Clients are looking to cut their training budgets and are demanding a wide range of delivery media for their training, including classroom-based instruction, mentoring and Web-based training. In other words, the capital investment required in training businesses is increasing, which is squeezing out the smaller operators.
While the industry is showing the first signs of recovery, the end of 2003 and beginning of 2004 witnessed some high profile company failures - e.g. Informatics Group, KnowledgePool and DACG - although some of these have been rescued by buyers and continue to trade.

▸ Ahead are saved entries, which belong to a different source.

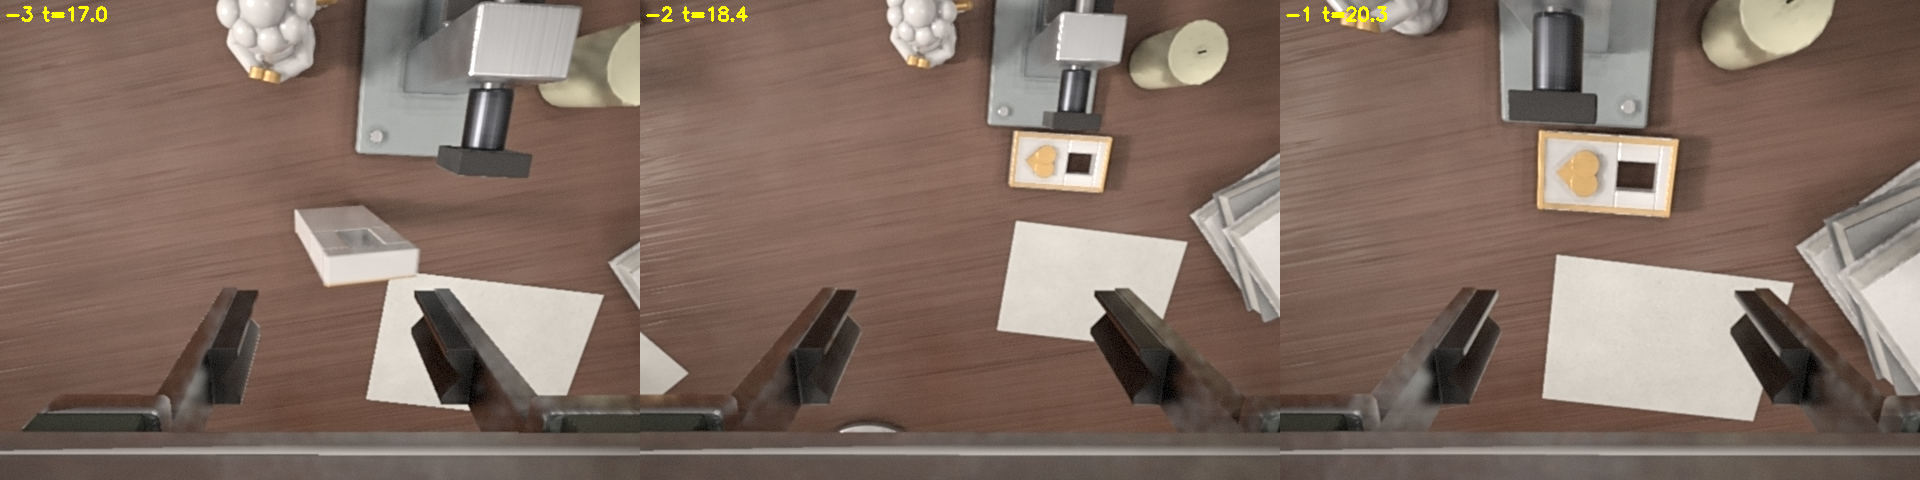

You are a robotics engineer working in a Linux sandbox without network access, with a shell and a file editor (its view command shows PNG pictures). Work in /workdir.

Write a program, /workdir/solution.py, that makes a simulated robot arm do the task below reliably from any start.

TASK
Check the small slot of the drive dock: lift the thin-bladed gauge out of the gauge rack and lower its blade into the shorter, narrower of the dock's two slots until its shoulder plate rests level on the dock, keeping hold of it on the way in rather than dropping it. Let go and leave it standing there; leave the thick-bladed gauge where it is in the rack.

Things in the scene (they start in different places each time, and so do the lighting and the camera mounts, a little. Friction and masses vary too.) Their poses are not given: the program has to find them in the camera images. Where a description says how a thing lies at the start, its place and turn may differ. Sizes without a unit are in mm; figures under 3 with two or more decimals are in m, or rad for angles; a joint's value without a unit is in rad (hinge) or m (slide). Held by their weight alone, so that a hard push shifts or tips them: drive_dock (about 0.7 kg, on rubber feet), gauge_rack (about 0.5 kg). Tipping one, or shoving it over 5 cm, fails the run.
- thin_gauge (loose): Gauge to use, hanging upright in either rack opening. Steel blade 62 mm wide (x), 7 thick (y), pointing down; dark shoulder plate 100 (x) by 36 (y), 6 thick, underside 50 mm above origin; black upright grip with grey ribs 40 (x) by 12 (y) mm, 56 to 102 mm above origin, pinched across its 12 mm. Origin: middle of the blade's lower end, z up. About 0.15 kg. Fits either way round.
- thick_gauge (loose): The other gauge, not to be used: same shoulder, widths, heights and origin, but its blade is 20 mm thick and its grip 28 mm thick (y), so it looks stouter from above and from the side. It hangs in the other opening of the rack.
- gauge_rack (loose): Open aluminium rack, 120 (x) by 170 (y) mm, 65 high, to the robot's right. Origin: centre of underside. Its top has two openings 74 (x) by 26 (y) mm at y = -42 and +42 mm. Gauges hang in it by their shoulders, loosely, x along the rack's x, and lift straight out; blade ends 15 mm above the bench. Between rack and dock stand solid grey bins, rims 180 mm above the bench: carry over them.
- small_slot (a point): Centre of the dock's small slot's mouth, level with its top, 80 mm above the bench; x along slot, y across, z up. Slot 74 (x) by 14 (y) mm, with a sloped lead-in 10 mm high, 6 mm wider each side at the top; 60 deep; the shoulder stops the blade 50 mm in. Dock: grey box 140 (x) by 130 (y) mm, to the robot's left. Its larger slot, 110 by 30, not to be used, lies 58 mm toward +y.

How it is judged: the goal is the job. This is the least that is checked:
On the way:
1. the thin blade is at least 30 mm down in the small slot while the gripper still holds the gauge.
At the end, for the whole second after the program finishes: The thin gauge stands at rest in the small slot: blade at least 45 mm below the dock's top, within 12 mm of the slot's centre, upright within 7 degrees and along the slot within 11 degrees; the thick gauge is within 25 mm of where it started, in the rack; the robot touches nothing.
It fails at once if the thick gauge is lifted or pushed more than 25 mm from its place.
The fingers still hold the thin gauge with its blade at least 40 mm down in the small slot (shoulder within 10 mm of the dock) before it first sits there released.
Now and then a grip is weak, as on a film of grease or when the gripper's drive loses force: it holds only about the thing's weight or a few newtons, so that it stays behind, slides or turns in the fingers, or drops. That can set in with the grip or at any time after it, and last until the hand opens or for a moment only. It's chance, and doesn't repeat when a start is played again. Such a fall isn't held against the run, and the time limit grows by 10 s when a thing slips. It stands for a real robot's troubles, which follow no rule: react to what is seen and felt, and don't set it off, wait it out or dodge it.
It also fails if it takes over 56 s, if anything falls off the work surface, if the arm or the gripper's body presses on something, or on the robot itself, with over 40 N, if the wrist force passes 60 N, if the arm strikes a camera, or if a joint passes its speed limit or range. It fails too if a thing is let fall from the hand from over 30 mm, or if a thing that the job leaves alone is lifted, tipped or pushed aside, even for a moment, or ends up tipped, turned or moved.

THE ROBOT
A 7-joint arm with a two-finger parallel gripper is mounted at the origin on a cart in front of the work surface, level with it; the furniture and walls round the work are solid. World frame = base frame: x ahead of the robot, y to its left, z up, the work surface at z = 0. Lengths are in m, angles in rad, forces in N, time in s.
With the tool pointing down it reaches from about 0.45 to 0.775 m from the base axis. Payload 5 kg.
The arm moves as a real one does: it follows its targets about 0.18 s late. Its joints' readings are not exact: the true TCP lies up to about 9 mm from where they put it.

Major players in the market are embarking on strategic actions to improve their ability to compete in the 2004 to 2009 period. This has resulted in companies changing their service offerings to clients and changing their own internal operations. When facing clients, training providers are offering a wider range of training services - i.e. offering business and professional skills to IT staff and offering outsourcing and managed training services and targeting more aggressively the public sector, whose IT budgets are expanding strongly. Internally, they are bearing down on costs by moving into e-learning and turning fixed costs into variable costs i.e. increasingly buying in training resources from third parties on a needs basis, renting training rooms which only need to be paid for when actually used and using more freelance trainers rather than permanent staff, which cuts their overheads.
A strong recovery in IT training spending is anticipated for the period 2004 to 2009 and the above strategic moves are designed to exploit the key growth areas in the training market over that period. These will be managed services, or outsourcing and out-tasking, professional and general business skills aimed at IT professionals, blended training, multilingual, globally delivered courses (aimed at large, international companies) and training in the public sector.